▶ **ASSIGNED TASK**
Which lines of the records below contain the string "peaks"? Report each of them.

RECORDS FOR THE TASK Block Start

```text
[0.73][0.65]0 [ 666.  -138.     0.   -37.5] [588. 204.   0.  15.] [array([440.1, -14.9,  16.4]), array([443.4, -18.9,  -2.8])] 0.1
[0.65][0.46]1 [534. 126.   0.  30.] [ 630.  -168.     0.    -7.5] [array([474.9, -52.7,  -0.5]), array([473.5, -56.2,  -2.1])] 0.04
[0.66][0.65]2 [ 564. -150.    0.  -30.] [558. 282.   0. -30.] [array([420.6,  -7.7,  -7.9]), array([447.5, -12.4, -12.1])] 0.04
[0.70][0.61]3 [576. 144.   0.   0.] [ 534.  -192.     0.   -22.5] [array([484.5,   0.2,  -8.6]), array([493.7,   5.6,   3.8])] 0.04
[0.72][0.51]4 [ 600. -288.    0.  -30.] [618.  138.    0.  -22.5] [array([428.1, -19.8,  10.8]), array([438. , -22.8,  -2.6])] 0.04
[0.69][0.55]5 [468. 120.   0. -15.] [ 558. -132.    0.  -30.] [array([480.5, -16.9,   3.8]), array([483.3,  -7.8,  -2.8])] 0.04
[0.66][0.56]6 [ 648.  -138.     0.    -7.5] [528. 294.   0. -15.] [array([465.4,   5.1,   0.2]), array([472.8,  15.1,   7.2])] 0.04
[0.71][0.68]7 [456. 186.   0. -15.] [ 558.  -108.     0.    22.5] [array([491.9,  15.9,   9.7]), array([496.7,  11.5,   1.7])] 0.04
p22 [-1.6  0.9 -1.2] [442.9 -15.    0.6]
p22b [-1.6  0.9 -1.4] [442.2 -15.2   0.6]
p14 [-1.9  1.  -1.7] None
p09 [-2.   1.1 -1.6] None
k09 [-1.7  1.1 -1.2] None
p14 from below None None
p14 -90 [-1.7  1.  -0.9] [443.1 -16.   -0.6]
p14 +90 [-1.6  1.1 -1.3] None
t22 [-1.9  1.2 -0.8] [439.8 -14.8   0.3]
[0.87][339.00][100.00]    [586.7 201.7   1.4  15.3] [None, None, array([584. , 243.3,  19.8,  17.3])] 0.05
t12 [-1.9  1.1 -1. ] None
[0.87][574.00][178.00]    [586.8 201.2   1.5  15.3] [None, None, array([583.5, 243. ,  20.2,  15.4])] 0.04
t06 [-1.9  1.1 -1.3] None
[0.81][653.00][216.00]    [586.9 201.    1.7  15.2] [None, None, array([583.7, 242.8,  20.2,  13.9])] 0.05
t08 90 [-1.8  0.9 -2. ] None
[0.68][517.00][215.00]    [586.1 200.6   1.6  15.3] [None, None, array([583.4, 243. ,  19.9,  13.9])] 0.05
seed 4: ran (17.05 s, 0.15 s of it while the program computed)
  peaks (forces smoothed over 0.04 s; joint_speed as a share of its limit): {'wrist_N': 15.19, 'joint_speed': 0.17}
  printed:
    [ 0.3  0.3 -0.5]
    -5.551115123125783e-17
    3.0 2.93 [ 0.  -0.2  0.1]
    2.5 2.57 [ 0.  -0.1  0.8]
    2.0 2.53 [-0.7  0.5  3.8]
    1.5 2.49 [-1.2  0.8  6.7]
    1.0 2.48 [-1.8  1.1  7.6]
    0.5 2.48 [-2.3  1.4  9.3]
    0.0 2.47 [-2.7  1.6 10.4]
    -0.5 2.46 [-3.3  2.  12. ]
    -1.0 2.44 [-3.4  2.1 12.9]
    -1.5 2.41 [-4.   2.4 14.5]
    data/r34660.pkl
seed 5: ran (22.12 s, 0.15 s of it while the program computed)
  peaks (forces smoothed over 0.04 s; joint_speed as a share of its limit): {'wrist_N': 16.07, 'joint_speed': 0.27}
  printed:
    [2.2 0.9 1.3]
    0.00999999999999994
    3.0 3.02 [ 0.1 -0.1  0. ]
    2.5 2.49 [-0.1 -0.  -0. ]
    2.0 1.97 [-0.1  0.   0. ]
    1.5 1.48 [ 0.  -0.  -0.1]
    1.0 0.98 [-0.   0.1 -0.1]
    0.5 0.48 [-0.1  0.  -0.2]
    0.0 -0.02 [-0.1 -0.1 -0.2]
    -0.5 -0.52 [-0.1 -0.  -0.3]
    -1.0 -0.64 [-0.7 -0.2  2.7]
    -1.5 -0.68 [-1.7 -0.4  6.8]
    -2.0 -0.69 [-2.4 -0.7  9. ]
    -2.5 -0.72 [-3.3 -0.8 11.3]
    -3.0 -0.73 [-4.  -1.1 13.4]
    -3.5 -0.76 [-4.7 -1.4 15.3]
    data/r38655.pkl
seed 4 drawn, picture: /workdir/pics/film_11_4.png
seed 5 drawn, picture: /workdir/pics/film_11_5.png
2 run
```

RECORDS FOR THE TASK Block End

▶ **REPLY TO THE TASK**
  peaks (forces smoothed over 0.04 s; joint_speed as a share of its limit): {'wrist_N': 15.19, 'joint_speed': 0.17}
  peaks (forces smoothed over 0.04 s; joint_speed as a share of its limit): {'wrist_N': 16.07, 'joint_speed': 0.27}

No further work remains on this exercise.